Actual Error parameters for the two Scottish DEMs are:

DEM type Mean Standard Deviation Maximum Minimum
1:50,000 2.1003 6.9565 28 -26
1:10,000 0.5089 2.6481 26 -11.5

The 1:50,000 DEM is seen to have a very real bias in the error, and a large standard deviation. Furthermore, the histogram of the errors shows them to be approximately normally distributed. These results are not necessarily representative. Using the same basic procedure, Monckton (1994) found that the mean and standard deviation of the errors in two areas elsewhere in Britain conformed more closely to the values reported or implied by the OS (mean = 0, RMSE = 2).

The 1:10,000 DEM is more precise with a mean error of 0.5 and a standard deviation of 2 m, again with a normal distribution. This is a more precise representation of the terrain, as might be hoped in a larger scale database.

Interestingly, if we compare the error at a point with the slope of the land surface, we can see that for the 1:50,000 DEM there is a significant correlation between the two. This conforms with some ideas about how the error should be distributed. On the other hand, the errors in the 1:10,000 DEM are not correlated to the slope. There is a suggestion here that the spot heights from the 1:10,000 map may have been used in construction of the 1:10,000 DEM, and so are not suitable to test the accuracy of the DEM. If this is the case it is not reassuring to find that the error parameters are in line with those reported by the OS for the 1:50,000 DEM.
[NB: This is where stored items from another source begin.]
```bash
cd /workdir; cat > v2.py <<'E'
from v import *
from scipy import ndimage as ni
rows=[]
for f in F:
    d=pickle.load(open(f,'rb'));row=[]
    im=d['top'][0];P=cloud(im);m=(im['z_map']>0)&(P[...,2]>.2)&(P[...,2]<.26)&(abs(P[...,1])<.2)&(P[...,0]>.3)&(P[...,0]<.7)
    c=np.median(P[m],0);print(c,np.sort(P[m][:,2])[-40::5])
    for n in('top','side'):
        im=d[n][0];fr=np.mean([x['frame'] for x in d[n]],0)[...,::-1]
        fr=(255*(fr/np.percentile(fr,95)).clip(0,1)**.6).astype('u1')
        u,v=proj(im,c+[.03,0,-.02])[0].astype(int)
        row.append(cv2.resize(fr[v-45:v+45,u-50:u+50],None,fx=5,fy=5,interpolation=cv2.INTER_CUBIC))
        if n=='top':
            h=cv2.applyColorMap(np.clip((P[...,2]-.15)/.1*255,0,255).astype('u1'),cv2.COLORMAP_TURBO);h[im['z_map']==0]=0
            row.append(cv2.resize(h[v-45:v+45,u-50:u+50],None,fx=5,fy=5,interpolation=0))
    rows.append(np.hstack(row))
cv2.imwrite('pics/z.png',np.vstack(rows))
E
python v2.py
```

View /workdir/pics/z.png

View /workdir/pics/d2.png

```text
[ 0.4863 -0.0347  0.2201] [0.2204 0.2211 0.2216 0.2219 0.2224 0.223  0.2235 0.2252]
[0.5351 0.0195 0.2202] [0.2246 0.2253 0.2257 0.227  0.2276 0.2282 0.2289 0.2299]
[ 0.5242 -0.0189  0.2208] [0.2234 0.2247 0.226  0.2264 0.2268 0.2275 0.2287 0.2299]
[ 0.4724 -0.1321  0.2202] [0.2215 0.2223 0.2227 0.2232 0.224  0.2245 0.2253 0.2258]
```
It is also possible to use geostatistics to examine the spatial distribution of the errors. Generating the variogram yields the following figure. This shows the variance between pairs of values at difference spacings, and most importantly, the normally increasing variance with spacing of data pairs. This is observable in the spatial distribution of the error in the 1:50,000 data.

To this variogram we can fit a theoretical variogram. Using the visual interface for curve fitting (Pannitier, 1996), the following diagram is the best fit.

For the 1:10,000 DEM the variogram is rather different, showing as it does no spatial structure (there is no increase of variance with spacing).

Again this sheds doubt on the independence of the 1:10,000 DEM from the spot heights.

Using the Improved Estimates

We now have a well parameterized description of the error in the 1:50,000 DEM. The description of the 1:10,000 DEM is raising rather more questions than it is answering. If the spot heights are indeed used in creation of the DEM then they are not an appropriate set of data with which to compare the accuracy of that DEM, although they would show something of the process induced error. Rather a further survey at still higher resolution would be required.

We can use the parameterized error for the 1:50,000 DEM constructively to model the error more precisely than before.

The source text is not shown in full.